“These are my winter, off-season paintings, “ said Sarah Bird about her recent still lifes and landscapes available through Jessie Edwards Studio. Bird’s artistic impulses are tied to the seasons, and, as she explains, they reflect her reactions to a particular time of year.
In winter, she turns inward to concentrate on capturing the essence of whatever attracts her eye. For example, in her series of mandarin orange still lifes, she catches the tactile sense of the rough and shiny skin of the oranges that hints at the succulent sections inside. We sense that the skin is firm but easy to peel, its texture in contrast to the fragile, papery leaves that curl around the fruit.
This three-dimensional, sculptural quality is also seen in “Choke Cherry.” Small translucent purple-red cherries glisten with rich color and ripeness. Clustered on a branch, the cherries are distinct in shape and firmness and are surrounded by smooth dark green leaves with finely serrated edges.
Bird calls still lifes a “poetic genre” and takes great care to create “altaresque” settings for her subjects. Even though her subjects are taken from nature — fruit, shells, flowers — they are meant to be seen not as if they are in an unplanned, natural setting, but in one that pays homage to the object’s essential presence and that allows us to “see the thing itself,” she explained. “Moonshells” is a good example. The delicate moonshells — gathered in October from Dorie’s Cove — are arranged carefully on a textured white cloth. The light is directed from the left side in order to draw attention to the whorls of the smooth, rounded shells, their jagged edges, and their warm yellow and orange interior colors and contours.

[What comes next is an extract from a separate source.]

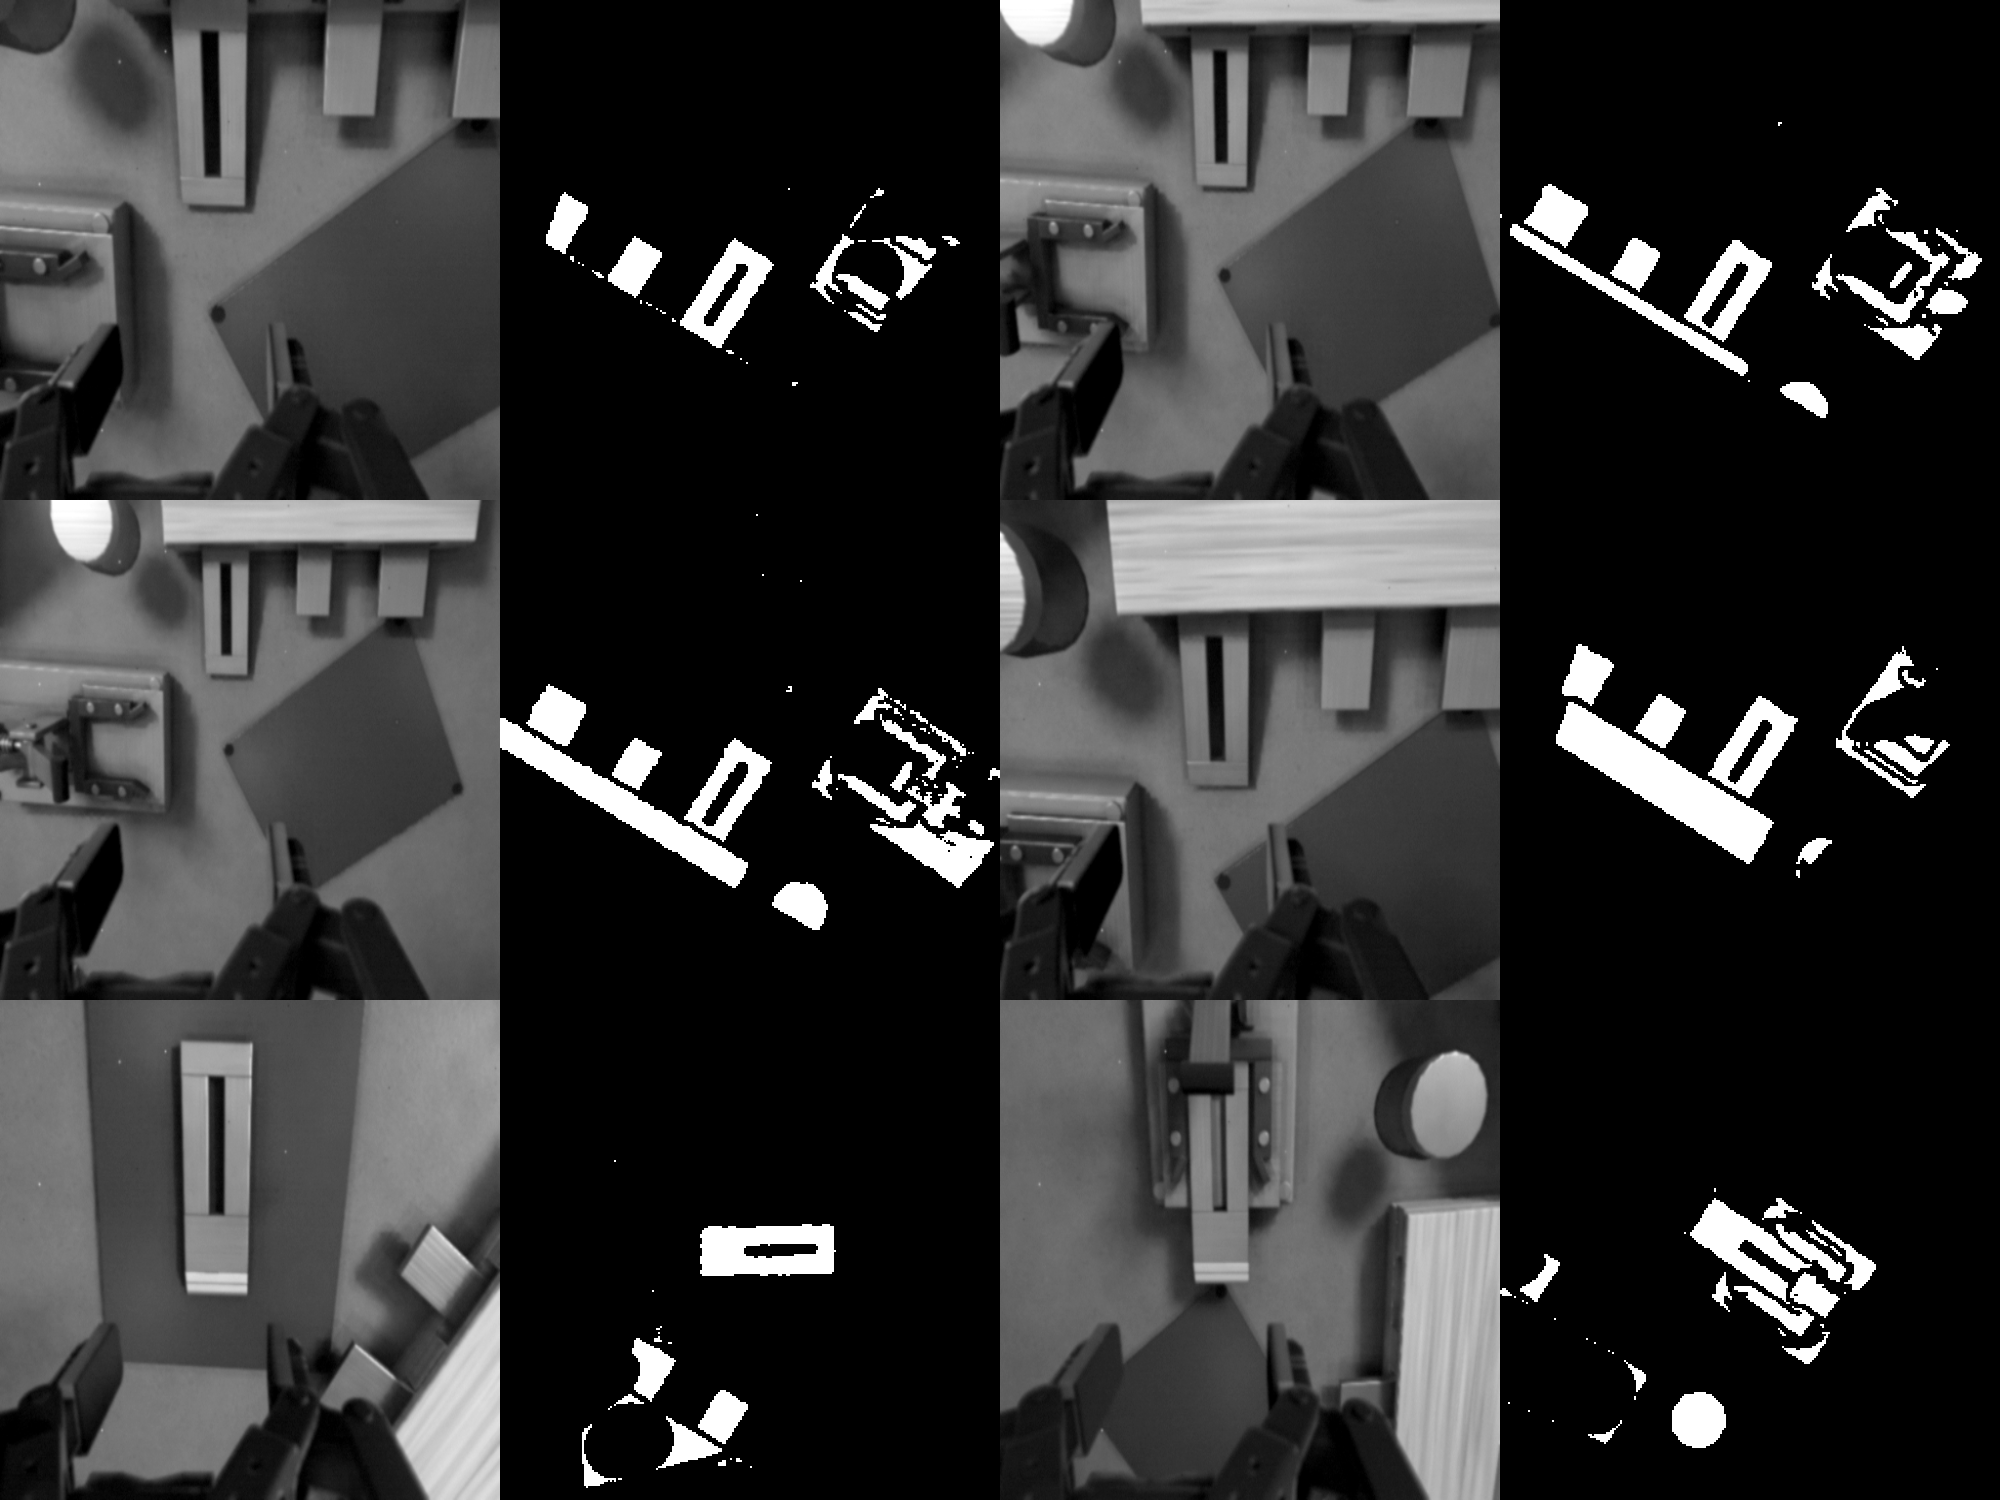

“Midwinter” brings the fruits of the orchard and the sea together with opened mussel shells strewn among lemons, grapefruit, and oranges.
Bird’s New England childhood growing up in Concord, Massachusetts, home of the Transcendentalists, and the influence of the Hudson River School of Painting instilled in her a reverence for the untouched natural beauty of the American landscape. This sensibility is seen not only in her emphasis on capturing the essence of a subject in her still lifes but also in her landscapes. “Hodge Property,” begun during an October visit to Block Island, is a view across warm, golden fields and clear blue water, with the mainland a long grey streak across the horizon. A pale blue sky is flocked with wispy clouds. “Island View” is a meditation in subtle blues and grey. The island is Manana Island in Maine, with its rocky coast curving into the flat grey-blue water in the center of the painting and linking land, sea, and sky.